新・株主総会ガイドライン〔第3版〕 / 東京弁護士会会社法部 (編集)

一通り目を通したので感想をメモ。総会運営に関与するなら一読の上、座右においておくと有用な一冊と感じた。

 

本書は、「第3版はしがき」によれば「東京弁護士会会社法部が、株主の質問権、取締役・監査役の説明義務の範囲はどこまでなのかなど、株主総会当日の議事運営に関する法的基準を提言するもの」とのこと。令和元年会社法改正や関西スーパー事件等の最近の判例・裁判例の進展を踏まえた改訂版。総会周りの実務を外部からアドバイスしている弁護士の先生方から見た、ある種の(唯一とは限らない)グッドプラクティス(適切な表現が思いつかないのでカタカナを使うが)の提言ということになるのだろうか。

 

こちらも、ここまでの3社目以後の勤務先企業では、総会運営に一定程度関与してきたが(ただし4社目は外資で書面開催だった)、関与の度合いは、招集通知の議案部分の確認、想定問答の確認、議事録のチェック、当日の質疑や動議への対応要員(議長の後ろに座って対応)等に限られ、それ以外のところ、例えば総会のロジ回りや受付での対応等は、法務の要素があっても、業務分掌上担当となっている他の担当部門がやっているのを見ているだけだった*1

 

そういう立ち位置からすれば、本書で自分が担当したことのない部分も含めて、網羅的に総会に関する法務事項についての解説を読むことができるのはありがたい。QA形式で、結論のみをまずAで示して、その後で解説があり、そこでは論拠も記載があり*2、簡潔にまとめているうえ、最悪急ぎのときは、Aだけ見て対応も可能という意味で、使いやすい形になっていると思う。章立ても時間軸に沿う形になっており、目次からの検索性も高いと思われる点も良いと考える。書かれている解説の内容も、個人的な経験の範囲から判断すれば、比較的穏当と感じる。個人的には動議の扱いについての整理が明快で特に印象に残った。説明義務のところはやや抽象的な記載になっているような気がしたが、具体的な事案なしに解説を書くのには限界があるということなのだろう。

 

本書は、おそらく、主に外部から企業の総会対応を支援する弁護士向けの本ということになると思うが、企業内にいる法務担当者にとっても、外の弁護士さんから見るとこういう見え方になるということを理解しておくことは、自社の総会運営を支援してもらう弁護士さんとの円滑な意思疎通に資することは間違いなく、円滑な総会運営のために一読の上座右に置いておくと有用と感じた。

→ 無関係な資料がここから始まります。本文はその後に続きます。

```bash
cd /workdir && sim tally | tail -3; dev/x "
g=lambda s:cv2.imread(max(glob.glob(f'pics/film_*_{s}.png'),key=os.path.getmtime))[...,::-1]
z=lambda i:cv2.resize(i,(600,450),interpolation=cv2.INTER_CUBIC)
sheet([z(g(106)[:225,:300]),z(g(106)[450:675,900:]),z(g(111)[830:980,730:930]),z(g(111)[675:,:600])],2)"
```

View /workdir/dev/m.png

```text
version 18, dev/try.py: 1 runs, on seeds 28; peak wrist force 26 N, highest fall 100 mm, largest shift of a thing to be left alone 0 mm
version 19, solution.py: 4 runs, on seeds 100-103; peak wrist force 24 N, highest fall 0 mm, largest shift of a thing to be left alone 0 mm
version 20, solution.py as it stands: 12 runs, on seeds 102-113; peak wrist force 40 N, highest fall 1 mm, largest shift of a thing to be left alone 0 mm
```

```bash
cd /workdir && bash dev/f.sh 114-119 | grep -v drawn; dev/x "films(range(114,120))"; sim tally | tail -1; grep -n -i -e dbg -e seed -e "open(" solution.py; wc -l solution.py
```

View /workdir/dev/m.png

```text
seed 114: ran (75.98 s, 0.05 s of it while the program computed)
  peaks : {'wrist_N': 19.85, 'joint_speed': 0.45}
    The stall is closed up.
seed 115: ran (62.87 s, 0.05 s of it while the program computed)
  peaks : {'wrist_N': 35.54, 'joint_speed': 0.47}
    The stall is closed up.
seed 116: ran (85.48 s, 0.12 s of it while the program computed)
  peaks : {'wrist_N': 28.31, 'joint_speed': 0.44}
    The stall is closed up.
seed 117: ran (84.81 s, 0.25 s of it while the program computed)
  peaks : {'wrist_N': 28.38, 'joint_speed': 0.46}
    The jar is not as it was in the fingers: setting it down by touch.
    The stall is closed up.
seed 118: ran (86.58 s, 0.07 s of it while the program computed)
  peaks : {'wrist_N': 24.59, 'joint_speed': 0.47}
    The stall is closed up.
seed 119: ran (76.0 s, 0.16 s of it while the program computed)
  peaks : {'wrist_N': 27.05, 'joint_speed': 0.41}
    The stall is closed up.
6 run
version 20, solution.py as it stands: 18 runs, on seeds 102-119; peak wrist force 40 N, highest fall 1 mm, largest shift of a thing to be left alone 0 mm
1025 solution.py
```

*1:ついでに言うと3社目以後は管理職なので担当者レベルで対応するものについては、自分でしたことがないものが多い。

*2:といいつつ、論拠がどこにあるのか明示のない議論の紹介とかもあるので、そのあたりはもう少し補充が欲しかった。たとえば、採決を行わない総会シナリオの主張についてとか。個人的に某先生が口にされているのに接したことがあるが。